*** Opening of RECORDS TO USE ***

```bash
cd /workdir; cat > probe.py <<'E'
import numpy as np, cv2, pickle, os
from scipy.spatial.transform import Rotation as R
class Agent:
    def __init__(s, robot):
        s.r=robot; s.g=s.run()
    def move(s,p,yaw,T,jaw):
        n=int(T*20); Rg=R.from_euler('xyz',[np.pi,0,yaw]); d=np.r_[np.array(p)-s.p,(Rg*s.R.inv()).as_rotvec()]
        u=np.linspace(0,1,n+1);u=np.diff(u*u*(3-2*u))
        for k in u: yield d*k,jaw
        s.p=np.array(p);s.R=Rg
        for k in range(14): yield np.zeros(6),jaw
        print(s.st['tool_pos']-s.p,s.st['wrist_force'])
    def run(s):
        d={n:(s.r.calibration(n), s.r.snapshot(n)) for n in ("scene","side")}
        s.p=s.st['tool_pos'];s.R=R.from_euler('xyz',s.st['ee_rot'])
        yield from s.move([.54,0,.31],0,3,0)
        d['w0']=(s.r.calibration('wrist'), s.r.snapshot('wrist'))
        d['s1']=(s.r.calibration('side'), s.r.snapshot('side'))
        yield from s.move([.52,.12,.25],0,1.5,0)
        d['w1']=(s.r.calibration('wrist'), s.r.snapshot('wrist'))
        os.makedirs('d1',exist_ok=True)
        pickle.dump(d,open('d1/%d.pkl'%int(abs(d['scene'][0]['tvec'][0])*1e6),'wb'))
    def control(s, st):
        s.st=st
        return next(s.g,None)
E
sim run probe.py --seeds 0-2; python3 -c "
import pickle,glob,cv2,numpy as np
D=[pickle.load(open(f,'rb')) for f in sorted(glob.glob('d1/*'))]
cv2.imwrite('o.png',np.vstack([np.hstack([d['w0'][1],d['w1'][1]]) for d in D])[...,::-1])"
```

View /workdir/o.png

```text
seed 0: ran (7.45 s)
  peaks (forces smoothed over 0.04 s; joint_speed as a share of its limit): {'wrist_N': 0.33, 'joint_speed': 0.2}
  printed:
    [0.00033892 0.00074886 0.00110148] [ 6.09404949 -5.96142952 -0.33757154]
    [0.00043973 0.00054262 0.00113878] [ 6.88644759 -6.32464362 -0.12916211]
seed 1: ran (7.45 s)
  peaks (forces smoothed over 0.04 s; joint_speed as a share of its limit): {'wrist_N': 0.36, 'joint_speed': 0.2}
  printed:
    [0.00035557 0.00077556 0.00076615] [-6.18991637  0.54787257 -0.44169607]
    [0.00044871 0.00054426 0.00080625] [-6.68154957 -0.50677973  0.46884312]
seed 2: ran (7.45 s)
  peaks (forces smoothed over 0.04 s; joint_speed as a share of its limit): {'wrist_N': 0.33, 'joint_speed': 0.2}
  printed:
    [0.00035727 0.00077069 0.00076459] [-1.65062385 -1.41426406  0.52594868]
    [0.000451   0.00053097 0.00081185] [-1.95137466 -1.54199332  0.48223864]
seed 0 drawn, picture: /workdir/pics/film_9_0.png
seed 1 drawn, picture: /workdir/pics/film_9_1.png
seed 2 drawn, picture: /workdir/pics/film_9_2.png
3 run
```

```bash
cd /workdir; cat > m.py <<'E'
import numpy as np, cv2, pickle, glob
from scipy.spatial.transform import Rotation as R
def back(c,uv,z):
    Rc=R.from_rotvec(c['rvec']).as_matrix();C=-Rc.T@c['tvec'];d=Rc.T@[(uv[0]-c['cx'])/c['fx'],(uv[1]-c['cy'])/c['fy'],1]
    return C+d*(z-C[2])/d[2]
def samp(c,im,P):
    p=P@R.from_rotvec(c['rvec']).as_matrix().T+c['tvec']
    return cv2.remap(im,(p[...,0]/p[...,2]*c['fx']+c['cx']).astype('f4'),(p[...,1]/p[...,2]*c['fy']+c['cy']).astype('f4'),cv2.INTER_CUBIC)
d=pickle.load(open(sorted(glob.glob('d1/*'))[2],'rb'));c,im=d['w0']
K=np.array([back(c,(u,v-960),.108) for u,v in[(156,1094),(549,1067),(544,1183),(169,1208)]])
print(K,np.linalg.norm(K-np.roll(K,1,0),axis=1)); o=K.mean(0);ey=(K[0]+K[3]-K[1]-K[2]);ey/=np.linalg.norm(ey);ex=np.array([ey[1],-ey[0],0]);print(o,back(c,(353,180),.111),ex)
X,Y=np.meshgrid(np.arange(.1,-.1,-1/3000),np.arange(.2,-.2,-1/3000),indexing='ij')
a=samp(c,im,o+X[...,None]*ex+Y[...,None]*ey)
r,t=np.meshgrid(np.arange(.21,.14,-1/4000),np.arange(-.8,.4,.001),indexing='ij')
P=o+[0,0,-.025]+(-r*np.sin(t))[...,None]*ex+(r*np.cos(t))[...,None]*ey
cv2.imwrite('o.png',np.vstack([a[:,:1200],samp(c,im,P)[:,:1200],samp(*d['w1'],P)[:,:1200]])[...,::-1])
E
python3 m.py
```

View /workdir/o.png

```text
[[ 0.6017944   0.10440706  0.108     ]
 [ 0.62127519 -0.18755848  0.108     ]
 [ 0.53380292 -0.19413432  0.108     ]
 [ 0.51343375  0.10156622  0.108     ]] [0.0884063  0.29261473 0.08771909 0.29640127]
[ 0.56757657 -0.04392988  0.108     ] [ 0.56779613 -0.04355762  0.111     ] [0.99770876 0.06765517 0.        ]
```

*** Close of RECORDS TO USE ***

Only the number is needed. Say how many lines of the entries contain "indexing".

2